In anderen Städten und Gemeinden werden alte Baumärkte zu Unterkünften umfunktioniert. So auch in Lohfelden, einem Vorort von Kassel. Um der Bevölkerung die Lagerpolitik nahezubringen, werden Bürgerversammlungen abgehalten, auf denen sich dann allerdings die rassistische Stimmung entlädt. Der lokale Pegida-Ableger Kagida («Kassel gegen die Islamisierung des Abendlandes») hatte zur Teilnahme an der Versammlung am 14. Oktober 2015 im Bürgerhaus Lohfelden aufgerufen, viele Anhänger*innen waren dem Aufruf gefolgt. Unter ihnen auch die späteren Angeklagten Stephan Ernst und Markus H.
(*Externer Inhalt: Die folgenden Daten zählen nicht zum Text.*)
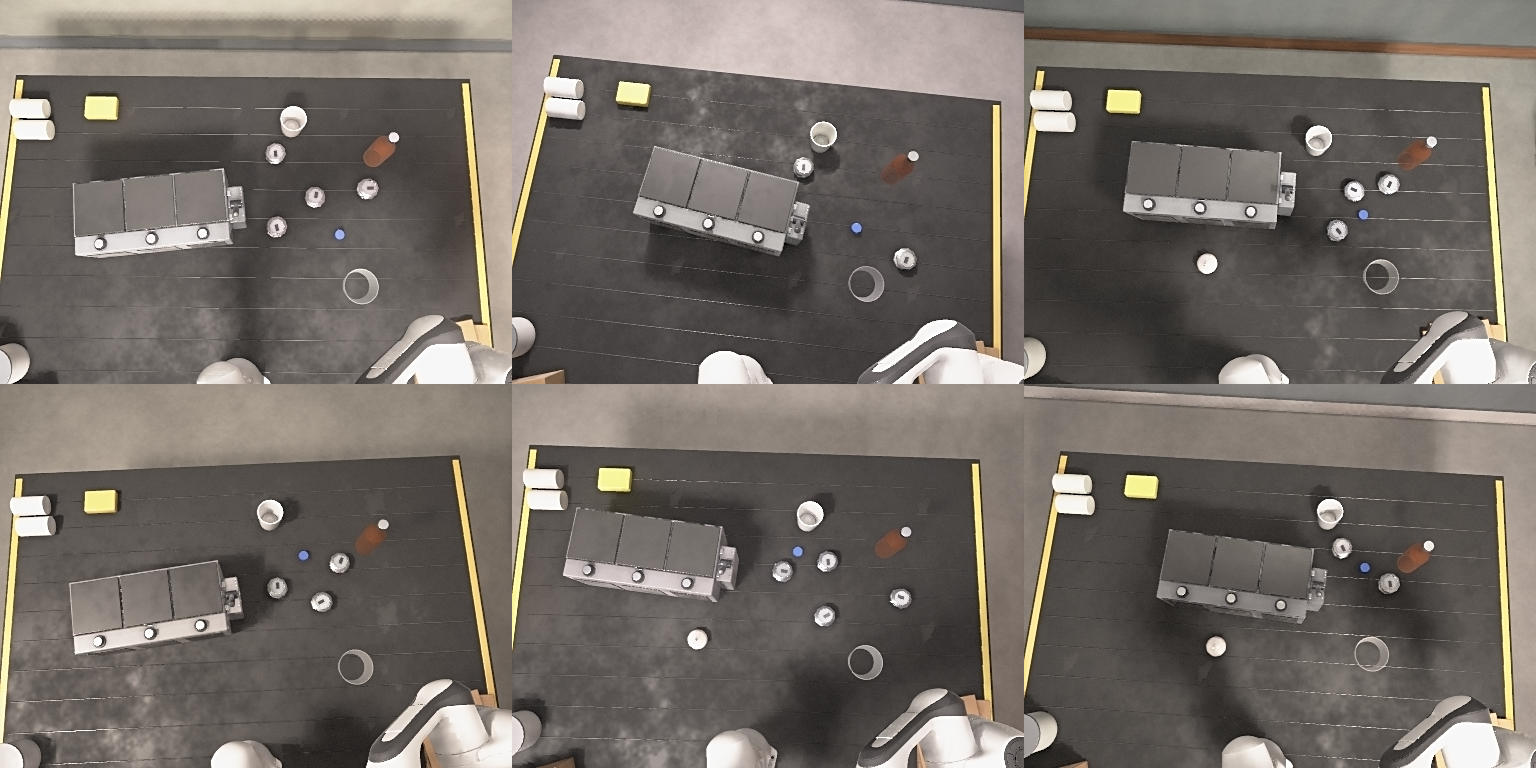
Die Stimmung war von Beginn an aufgeheizt. Hier sagte Lübcke den Satz, der ihn zur Zielscheibe der Rechten machen sollte: «Ich würde sagen, es lohnt sich, in unserem Land zu leben. Da muss man für Werte eintreten. Und wer diese Werte nicht vertritt, der kann jederzeit dieses Land verlassen, wenn er nicht einverstanden ist.» Markus H. filmte die Szene, schnitt sie zusammen und lud sie auf seinem Youtube-Kanal hoch. Das Video wurde oft geteilt und in verschiedenen Momenten der rassistischen Mobilisierung aufgegriffen, unter anderem von dem Katzenkrimi-Autor und Compact-Kolumnisten Akif Pirinçci und der Ex-CDUlerin und heutigen Vorsitenden der AfD-nahen Desiderius-Erasmus-Stiftung, Erika Steinbach. Walter Lübcke erhielt Drohungen, seine Adresse wurde im Internet veröffentlicht.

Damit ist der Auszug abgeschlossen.